A number of American men who have sex with men are supportive of couples-based voluntary HIV counseling and testing (CVCT), in which couples receive counseling and their HIV test results together, according to a new study by Dr. Rob Stephenson from Rollins School of Public Health in Atlanta, USA, and his colleagues. The authors argue that there may be a demand among gay men for this effective strategy, used in Africa amongst heterosexual couples, albeit with some adaptations to the protocol to make it relevant in the US. The work is published online in Springer's journal, AIDS and Behavior.
Despite increases in options for HIV testing, including the development of oral and rapid HIV testing technologies, and expanded disease management options, the number of people undergoing HIV testing in the US has remained relatively stable. As a result, significant numbers of men who have sex with men are not currently accessing HIV testing services. HIV counseling and testing procedures in the US remain largely individually focused.
The authors examined whether couples voluntary counseling and testing could be a viable and feasible approach for gay men in the US. They carried out four focus group discussions with men in this target group in three cities - Atlanta, Chicago and Seattle - to explore their attitudes towards the possibility of a same-sex version of CVCT.

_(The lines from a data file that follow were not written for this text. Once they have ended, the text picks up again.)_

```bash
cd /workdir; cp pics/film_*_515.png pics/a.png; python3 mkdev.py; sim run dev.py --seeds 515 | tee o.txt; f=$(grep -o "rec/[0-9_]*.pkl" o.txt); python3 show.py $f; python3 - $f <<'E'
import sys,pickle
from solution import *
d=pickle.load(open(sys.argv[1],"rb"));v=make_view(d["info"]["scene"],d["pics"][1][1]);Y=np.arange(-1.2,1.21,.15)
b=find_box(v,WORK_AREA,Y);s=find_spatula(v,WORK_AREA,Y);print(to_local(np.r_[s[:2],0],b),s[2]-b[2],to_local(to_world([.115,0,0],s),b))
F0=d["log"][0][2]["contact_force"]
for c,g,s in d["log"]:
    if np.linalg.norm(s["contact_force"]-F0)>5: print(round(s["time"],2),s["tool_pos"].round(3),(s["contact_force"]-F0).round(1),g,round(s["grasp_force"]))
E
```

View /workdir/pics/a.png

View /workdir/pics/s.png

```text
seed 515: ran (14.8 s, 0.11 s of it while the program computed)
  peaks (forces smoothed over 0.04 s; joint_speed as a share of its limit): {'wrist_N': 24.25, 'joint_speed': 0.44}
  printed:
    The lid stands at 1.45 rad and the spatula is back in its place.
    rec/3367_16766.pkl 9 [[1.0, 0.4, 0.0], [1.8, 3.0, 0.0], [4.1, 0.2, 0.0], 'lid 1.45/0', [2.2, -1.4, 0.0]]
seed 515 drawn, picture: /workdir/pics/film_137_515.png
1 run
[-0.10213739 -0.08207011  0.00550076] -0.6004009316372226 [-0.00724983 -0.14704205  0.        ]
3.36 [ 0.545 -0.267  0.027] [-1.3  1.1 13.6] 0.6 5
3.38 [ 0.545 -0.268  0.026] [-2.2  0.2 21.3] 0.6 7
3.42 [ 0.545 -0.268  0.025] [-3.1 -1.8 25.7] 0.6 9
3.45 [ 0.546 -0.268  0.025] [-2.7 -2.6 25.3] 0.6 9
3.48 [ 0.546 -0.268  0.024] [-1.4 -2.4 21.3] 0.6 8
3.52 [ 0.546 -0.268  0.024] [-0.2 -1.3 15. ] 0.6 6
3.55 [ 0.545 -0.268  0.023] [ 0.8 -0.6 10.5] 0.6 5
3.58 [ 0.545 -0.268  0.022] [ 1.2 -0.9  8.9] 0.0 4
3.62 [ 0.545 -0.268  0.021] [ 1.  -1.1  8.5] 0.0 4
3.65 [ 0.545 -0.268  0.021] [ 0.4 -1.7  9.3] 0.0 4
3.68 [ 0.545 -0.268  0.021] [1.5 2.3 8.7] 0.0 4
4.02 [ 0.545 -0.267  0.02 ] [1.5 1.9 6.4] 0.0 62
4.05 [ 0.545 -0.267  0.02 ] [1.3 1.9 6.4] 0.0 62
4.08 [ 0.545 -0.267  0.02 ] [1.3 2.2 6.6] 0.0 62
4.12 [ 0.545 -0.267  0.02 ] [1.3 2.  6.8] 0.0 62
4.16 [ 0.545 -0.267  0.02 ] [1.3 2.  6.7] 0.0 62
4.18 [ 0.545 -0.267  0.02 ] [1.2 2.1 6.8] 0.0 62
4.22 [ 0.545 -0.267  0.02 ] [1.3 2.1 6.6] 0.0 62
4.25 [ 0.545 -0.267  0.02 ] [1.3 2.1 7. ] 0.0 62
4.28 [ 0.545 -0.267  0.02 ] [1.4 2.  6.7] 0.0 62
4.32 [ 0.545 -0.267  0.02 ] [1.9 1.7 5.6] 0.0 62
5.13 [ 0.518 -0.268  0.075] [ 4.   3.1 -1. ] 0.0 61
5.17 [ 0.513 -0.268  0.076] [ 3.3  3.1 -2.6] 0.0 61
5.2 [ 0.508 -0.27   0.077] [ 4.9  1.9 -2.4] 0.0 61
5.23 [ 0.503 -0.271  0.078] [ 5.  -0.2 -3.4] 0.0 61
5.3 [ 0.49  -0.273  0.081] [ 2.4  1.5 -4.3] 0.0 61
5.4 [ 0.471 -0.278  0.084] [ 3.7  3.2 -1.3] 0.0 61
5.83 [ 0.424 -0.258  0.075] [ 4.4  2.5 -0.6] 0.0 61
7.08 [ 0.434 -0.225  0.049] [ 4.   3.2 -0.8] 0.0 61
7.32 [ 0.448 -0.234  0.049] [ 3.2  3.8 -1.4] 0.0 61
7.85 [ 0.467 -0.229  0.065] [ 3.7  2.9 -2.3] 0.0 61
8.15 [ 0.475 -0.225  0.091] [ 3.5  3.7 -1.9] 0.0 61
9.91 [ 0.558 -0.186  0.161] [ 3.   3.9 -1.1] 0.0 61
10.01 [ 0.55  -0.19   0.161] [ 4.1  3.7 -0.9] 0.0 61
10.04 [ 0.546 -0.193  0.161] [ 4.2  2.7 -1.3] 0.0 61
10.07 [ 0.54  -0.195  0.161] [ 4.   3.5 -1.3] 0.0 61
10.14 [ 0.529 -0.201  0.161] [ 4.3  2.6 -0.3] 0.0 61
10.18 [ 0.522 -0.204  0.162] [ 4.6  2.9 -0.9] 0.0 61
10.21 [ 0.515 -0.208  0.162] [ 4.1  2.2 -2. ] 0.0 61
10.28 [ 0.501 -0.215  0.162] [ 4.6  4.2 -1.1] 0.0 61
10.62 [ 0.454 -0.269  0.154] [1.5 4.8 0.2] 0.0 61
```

The focus groups demonstrate clear support for the concept of couples-based HIV counseling and testing among men who have sex with men. CVCT provides an opportunity for gay men to talk about sex, and make plans for safer sexual behavior as a couple, in the presence of a counselor. The discussions suggest that the provision of CVCT might help overcome several known barriers to HIV testing among this group. CVCT is seen as a sign of commitment within a relationship and is thought to be more appropriate for men in longer-term relationships. It is also seen as providing a forum for the discussion of risk-taking within the relationship. Men report they can draw emotional support from their partner when their sero-status is revealed.
The authors conclude: "CVCT is an acceptable format for HIV counseling and testing among men who have sex with men in this study, and if adapted and promoted well, could fill a significant gap in couples-based services for US men. By providing a forum in which couples can learn and share their sero-status, CVCT may help couples to be counseled on developing plans for behavioral change, and provide an opportunity to increase condom use and decrease risk-taking behaviors."